A Boston, ha raccontato, la quotidianità era scandita da lavoro, appuntamenti e programmi fissati con largo anticipo. Ad Atene ha trovato invece cene lunghe, incontri più spontanei e una socialità meno legata all’agenda. Nel 2022 ha quindi ottenuto la residenza in Grecia e in seguito ha comprato un appartamento nel centro della capitale. Non più un soggiorno temporaneo, dunque, ma un vero progetto di vita.
Con il passare del tempo, però, è emersa anche la distanza tra l’esperienza del turista e quella di chi in un Paese deve affrontare la quotidianità. «Adoro la mia vita ad Atene, ma ho imparato che la realtà di una vita lenta è molto diversa dalla fantasia», ha spiegato. Per qualche settimana un ritmo più rilassato può sembrare un regalo. Quando invece bisogna lavorare, gestire una casa, affrontare pratiche amministrative o aspettare un tecnico, la stessa lentezza può diventare meno piacevole.
Agosto ad Atene: quando la città rallenta davvero
Uno dei momenti in cui O’Donnell ha percepito maggiormente questa differenza è stato agosto. Nel suo quartiere di Atene molti negozi, bar e ristoranti chiudono per almeno parte del mese, mentre numerosi residenti lasciano la capitale per raggiungere le isole, il mare o i paesi d’origine.
Le strade diventano più tranquille e molte serrande rimangono abbassate. Vista dagli Stati Uniti, una pausa estiva così lunga potrebbe sembrare un privilegio. La stessa O’Donnell ha ricordato quanto fosse difficile, quando viveva negli USA, prendersi due settimane consecutive di ferie. Vivere quella situazione dall’interno, però, comporta anche qualche complicazione.
«Devo sbrigare qualsiasi pratica burocratica con largo anticipo», ha raccontato. Anche alcune commissioni quotidiane richiedono maggiore organizzazione, mentre durante il periodo estivo i mezzi pubblici possono seguire orari ridotti.
C’è poi un altro aspetto che rende meno semplice l’immagine della Grecia come paradiso della slow life.
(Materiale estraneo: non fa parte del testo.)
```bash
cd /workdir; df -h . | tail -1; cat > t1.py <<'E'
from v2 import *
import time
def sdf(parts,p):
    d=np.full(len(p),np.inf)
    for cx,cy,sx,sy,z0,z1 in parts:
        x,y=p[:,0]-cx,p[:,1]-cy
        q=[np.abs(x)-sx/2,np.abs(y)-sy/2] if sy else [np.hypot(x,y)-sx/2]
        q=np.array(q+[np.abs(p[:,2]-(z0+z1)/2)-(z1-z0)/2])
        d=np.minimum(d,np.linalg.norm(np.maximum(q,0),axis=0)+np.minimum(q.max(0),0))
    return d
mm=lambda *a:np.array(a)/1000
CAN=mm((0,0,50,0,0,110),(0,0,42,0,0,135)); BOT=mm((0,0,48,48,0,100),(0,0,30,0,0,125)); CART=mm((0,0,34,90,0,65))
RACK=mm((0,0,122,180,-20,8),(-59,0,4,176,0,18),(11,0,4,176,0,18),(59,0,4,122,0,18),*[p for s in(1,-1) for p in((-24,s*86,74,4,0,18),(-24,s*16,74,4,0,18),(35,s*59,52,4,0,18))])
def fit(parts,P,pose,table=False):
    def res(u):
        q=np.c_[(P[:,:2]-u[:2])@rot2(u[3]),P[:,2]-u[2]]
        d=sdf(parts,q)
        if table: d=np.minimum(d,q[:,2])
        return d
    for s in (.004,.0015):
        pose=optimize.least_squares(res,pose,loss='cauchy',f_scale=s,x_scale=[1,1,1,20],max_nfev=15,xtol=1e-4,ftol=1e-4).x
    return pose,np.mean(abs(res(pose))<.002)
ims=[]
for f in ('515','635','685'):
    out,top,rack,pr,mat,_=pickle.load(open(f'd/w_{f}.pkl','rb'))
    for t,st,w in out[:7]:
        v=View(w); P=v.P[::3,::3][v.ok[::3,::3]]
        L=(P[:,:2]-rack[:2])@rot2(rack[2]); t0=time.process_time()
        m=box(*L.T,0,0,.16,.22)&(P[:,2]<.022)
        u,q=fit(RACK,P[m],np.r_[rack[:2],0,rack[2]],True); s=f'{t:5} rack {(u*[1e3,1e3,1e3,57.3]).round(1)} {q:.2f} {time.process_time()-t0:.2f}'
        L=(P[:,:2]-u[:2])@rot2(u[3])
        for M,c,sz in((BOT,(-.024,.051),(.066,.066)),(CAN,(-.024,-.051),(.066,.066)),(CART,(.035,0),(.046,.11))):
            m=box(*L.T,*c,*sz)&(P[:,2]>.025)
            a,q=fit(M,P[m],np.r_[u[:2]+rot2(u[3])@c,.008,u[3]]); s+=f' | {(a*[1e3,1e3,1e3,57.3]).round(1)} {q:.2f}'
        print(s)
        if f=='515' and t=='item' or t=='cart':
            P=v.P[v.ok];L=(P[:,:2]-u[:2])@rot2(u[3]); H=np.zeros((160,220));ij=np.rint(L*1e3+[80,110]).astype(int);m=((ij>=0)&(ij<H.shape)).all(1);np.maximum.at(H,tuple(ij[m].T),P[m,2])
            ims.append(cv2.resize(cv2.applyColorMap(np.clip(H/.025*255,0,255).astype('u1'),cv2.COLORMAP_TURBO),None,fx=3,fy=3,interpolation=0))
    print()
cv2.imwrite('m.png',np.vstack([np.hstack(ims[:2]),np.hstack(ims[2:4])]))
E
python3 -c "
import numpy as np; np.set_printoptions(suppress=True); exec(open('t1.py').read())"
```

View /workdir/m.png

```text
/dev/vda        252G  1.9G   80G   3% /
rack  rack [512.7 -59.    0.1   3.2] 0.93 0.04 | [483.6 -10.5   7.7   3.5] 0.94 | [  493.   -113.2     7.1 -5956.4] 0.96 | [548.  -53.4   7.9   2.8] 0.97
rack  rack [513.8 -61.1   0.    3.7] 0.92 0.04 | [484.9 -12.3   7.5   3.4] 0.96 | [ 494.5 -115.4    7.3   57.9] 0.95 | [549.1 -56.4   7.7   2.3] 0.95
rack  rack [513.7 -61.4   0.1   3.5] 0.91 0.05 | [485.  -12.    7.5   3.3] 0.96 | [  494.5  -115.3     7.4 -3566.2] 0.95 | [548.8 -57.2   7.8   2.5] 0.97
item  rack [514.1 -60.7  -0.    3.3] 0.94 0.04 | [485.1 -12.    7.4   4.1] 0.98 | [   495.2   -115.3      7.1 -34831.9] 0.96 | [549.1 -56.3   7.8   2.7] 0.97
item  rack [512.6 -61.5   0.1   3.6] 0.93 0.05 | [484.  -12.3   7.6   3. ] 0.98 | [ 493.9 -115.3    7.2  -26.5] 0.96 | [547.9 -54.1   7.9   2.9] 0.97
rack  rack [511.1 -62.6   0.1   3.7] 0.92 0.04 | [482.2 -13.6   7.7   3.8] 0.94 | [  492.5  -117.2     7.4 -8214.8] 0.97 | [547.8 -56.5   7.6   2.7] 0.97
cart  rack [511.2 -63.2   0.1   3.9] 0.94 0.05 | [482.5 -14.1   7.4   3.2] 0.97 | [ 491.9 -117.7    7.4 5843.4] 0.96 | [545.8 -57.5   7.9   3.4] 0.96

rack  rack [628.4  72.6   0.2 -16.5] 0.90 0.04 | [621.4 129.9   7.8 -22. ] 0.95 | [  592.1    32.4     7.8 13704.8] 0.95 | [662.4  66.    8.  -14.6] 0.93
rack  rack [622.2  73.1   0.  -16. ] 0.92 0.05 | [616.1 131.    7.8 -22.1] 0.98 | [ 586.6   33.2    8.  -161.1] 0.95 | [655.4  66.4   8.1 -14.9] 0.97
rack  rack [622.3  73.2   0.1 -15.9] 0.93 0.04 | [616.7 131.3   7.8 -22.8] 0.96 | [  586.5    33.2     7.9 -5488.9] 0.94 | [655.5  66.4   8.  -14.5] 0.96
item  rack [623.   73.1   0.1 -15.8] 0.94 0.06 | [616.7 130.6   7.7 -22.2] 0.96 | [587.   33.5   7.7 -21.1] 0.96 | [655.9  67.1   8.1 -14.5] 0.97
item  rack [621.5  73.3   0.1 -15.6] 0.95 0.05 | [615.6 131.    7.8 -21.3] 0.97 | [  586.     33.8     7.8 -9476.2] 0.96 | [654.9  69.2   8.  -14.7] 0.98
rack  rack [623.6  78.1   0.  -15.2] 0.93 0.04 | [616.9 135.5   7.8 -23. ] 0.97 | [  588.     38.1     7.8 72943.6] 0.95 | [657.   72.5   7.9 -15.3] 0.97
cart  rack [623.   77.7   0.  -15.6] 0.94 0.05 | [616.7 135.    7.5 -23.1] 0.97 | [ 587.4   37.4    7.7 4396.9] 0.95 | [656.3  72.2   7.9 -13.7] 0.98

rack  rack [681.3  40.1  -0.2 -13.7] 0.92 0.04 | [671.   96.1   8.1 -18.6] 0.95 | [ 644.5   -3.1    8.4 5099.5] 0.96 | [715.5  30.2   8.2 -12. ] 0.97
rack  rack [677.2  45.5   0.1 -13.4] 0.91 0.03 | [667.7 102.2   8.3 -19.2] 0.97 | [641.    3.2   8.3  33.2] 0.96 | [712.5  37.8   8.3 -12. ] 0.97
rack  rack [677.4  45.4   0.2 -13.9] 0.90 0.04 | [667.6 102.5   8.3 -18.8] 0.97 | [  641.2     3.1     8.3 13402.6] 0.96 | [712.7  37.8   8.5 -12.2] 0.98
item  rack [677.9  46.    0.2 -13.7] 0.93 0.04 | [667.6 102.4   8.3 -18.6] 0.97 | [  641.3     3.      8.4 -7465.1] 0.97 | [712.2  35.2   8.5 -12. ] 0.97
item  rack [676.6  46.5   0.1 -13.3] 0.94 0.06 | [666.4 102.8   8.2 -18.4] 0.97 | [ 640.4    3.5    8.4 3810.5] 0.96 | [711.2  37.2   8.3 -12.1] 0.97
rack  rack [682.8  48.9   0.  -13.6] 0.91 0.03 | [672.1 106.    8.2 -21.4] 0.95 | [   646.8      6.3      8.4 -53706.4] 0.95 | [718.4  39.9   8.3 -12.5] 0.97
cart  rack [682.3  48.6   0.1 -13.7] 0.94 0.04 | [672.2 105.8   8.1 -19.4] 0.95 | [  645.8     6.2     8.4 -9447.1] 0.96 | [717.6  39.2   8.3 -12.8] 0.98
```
O’Donnell ha conosciuto persone impiegate nel turismo che durante la stagione estiva lavorano per giornate lunghissime, arrivando in alcuni casi anche a 14 ore. La lentezza, insomma, non è un privilegio condiviso da tutti: mentre una parte della città rallenta, chi lavora nell’industria turistica può vivere proprio nei mesi estivi il periodo più intenso dell’anno.
Domeniche, negozi chiusi e “tempi greci”: le abitudini che cambiano
Anche il fine settimana ha richiesto un adattamento. La domenica, nel quartiere di Atene in cui vive, molti supermercati e negozi restano chiusi e diversi piccoli esercizi interrompono l’attività già dal sabato pomeriggio. Le commissioni devono quindi essere organizzate prima, evitando di rimandare tutto alla domenica come potrebbe accadere in altre grandi città.
«La corsa per sistemare tutto dopo una lunga settimana è reale», ha ammesso O’Donnell. Significa ricordarsi in tempo della spesa, programmare gli acquisti e accettare che alcuni giorni siano dedicati più naturalmente ad amici, famiglia, mare o lunghi pranzi che alle incombenze domestiche.
Ma l’adattamento più curioso riguarda forse il rapporto con il tempo. O’Donnell racconta che la parola greca “ávrio”, letteralmente “domani”, nella quotidianità può assumere un significato più elastico. Non necessariamente il giorno successivo, ma anche “più avanti” o “quando sarà possibile”.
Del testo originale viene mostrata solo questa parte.